The Hawks, a police investigative unit, halted its probe in 2011, saying it was unlikely to secure further convictions.
While the success of the current inquiry can only be assessed once it is complete, it hasn’t got off to a good start, said Pierre de Vos, a law professor at the University of Cape Town.
Seriti is the only remaining member of the original panel. Judge Willem van der Merwe quit shortly after his appointment and was replaced by Judge Hendrick Musi. Judge Francis Legodi’s resignation was announced on Aug. 1 and a substitute has yet to be named.
Both judges cited undisclosed personal reasons for stepping down and Zuma said last week he was confident the panel’s integrity hadn’t been compromised.
Investigator Norman Moabi quit in January and his resignation letter, published by Johannesburg-based Beeld newspaper, accused the commission of a lack of transparency and “a second agenda” that was at odds with its mandate of uncovering the facts about the arms deal. The panel dismissed the allegations in a Jan. 17 statement, saying its credibility was critical if it was to fulfill its mandate properly.

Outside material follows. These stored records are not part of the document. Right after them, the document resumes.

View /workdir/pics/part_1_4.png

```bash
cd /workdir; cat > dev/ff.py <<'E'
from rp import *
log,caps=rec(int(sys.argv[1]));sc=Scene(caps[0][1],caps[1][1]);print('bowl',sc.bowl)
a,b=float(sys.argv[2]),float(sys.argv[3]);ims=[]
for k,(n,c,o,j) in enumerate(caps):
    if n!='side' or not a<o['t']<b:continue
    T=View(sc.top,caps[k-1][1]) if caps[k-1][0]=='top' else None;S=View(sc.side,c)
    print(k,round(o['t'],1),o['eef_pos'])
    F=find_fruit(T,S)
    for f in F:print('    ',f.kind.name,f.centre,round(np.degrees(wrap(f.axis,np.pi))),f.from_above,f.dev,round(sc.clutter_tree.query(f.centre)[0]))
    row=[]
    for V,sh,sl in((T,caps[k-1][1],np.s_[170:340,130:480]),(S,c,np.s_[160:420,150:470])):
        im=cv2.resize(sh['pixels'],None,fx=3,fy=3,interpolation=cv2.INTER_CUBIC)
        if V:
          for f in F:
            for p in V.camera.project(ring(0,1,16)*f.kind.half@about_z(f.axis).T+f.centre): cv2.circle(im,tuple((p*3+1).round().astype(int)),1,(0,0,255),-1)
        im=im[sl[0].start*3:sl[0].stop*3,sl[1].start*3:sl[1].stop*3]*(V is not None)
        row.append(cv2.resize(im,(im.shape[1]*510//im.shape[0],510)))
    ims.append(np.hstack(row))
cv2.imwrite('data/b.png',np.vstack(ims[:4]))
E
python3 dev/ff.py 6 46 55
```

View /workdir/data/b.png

Tayob Aboobaker, the commission’s evidence leader, also threatened to quit, Johannesburg’s Sunday Times reported yesterday, citing a copy of his resignation letter that was subsequently retracted.
“They are already having an uphill battle as far as perceptions are concerned and that is a problem,” De Vos said in a July 31 phone interview from Cape Town. Besides the resignations and the delays “there appears to be a reluctance by the commission to find and subpoena some of the people who are alleged to be deeply implicated.”

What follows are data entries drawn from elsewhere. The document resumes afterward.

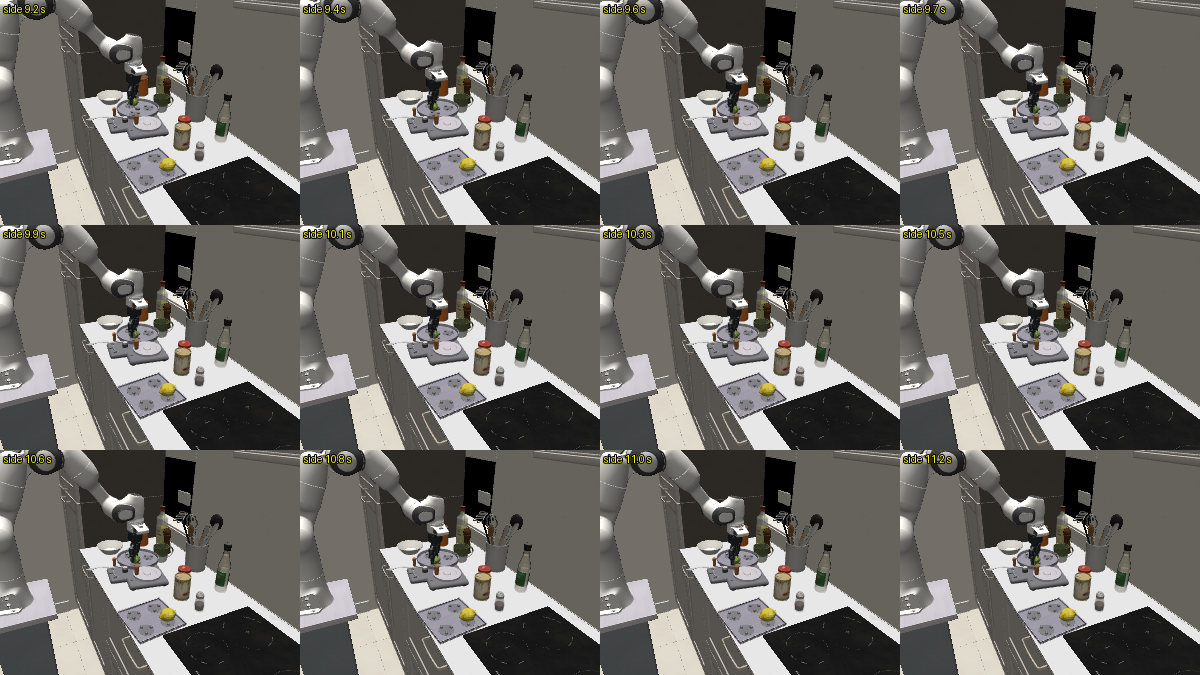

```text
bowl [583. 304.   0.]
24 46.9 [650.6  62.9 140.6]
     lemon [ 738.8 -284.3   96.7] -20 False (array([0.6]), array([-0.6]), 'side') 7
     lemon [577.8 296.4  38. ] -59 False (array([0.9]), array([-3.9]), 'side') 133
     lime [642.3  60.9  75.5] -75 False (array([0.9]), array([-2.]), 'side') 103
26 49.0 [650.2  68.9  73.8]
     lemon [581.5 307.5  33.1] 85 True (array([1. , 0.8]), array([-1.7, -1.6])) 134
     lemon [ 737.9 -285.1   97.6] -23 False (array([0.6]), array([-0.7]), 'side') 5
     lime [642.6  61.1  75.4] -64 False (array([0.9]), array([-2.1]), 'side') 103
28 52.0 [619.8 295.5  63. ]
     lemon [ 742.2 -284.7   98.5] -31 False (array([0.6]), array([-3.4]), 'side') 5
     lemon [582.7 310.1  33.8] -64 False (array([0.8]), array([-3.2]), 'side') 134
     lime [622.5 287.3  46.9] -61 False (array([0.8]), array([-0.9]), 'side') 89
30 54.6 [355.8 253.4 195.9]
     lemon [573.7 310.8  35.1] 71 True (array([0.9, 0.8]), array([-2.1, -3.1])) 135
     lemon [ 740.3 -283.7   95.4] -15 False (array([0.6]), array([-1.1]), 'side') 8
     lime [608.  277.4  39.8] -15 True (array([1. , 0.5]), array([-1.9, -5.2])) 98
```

Among those due to testify at the inquiry are former cabinet ministers -- including Trevor Manuel, Ronnie Kasrils, Mosiuo Lekota and Alec Erwin -- and National Treasury officials, such as Andrew Donaldson, a deputy director general in charge of public finance.

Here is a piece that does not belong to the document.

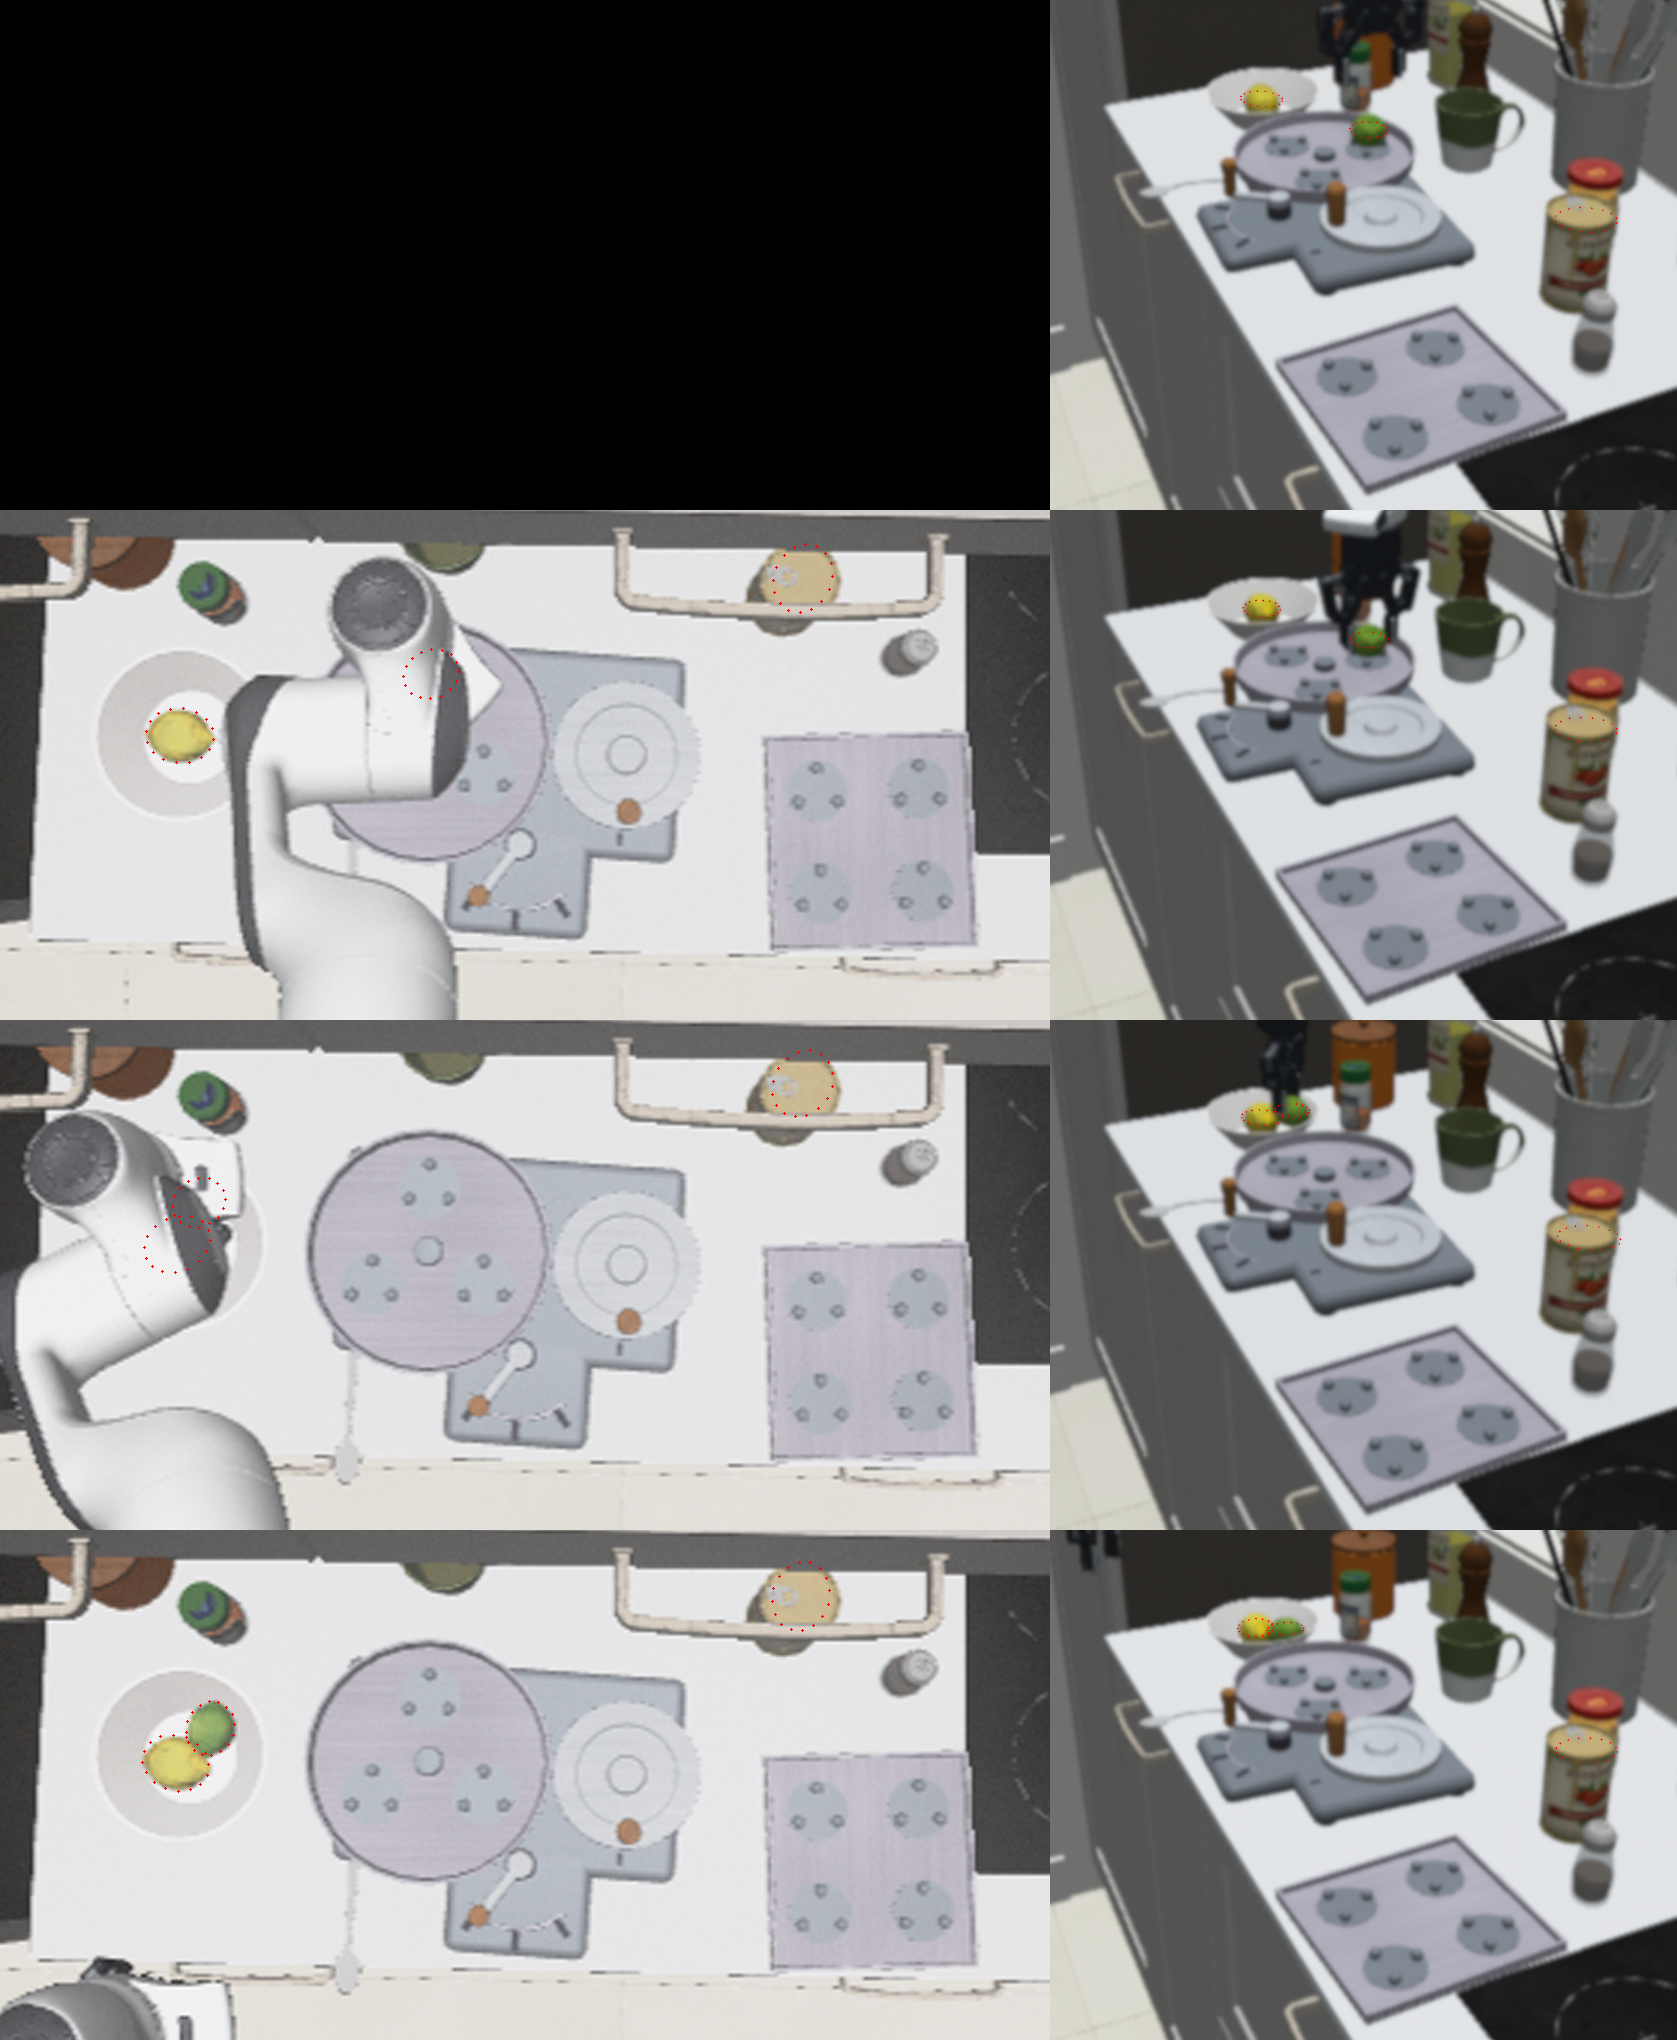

The air force has grounded 18 Augusta A109M helicopters and 26 Gripen fighter aircraft acquired as part of the deal because it couldn’t afford to operate them, Beeld said on July 24, citing a senior officer who wasn’t identified. Siphiwe Dlamini, a spokesman for the South African National Defense Force, declined to comment on the report when called by Bloomberg News.
BAE, Europe’s biggest defense company, agreed in February 2011 to pay almost $450 million in fines to resolve bribery and fraud investigations by U.S. prosecutors and the U.K.’s Serious Fraud Office relating to deals in six countries including South Africa. In June 2008, German state public prosecutors dropped a two-year bribery investigation of ThyssenKrupp, Germany’s largest steelmaker that was part of the group that supplied four frigates to the South African navy.
The commission’s findings aren’t legally enforceable, and the government will have to decide how to implement its recommendations, said Bonita Meyersfeld, a law professor who heads the University of Witwatersrand’s Centre for Applied Legal Studies.
“There is a credibility problem,” she said in a July 31 phone interview from Johannesburg. “I’d be very surprised if there were consequences for people who are currently in power.”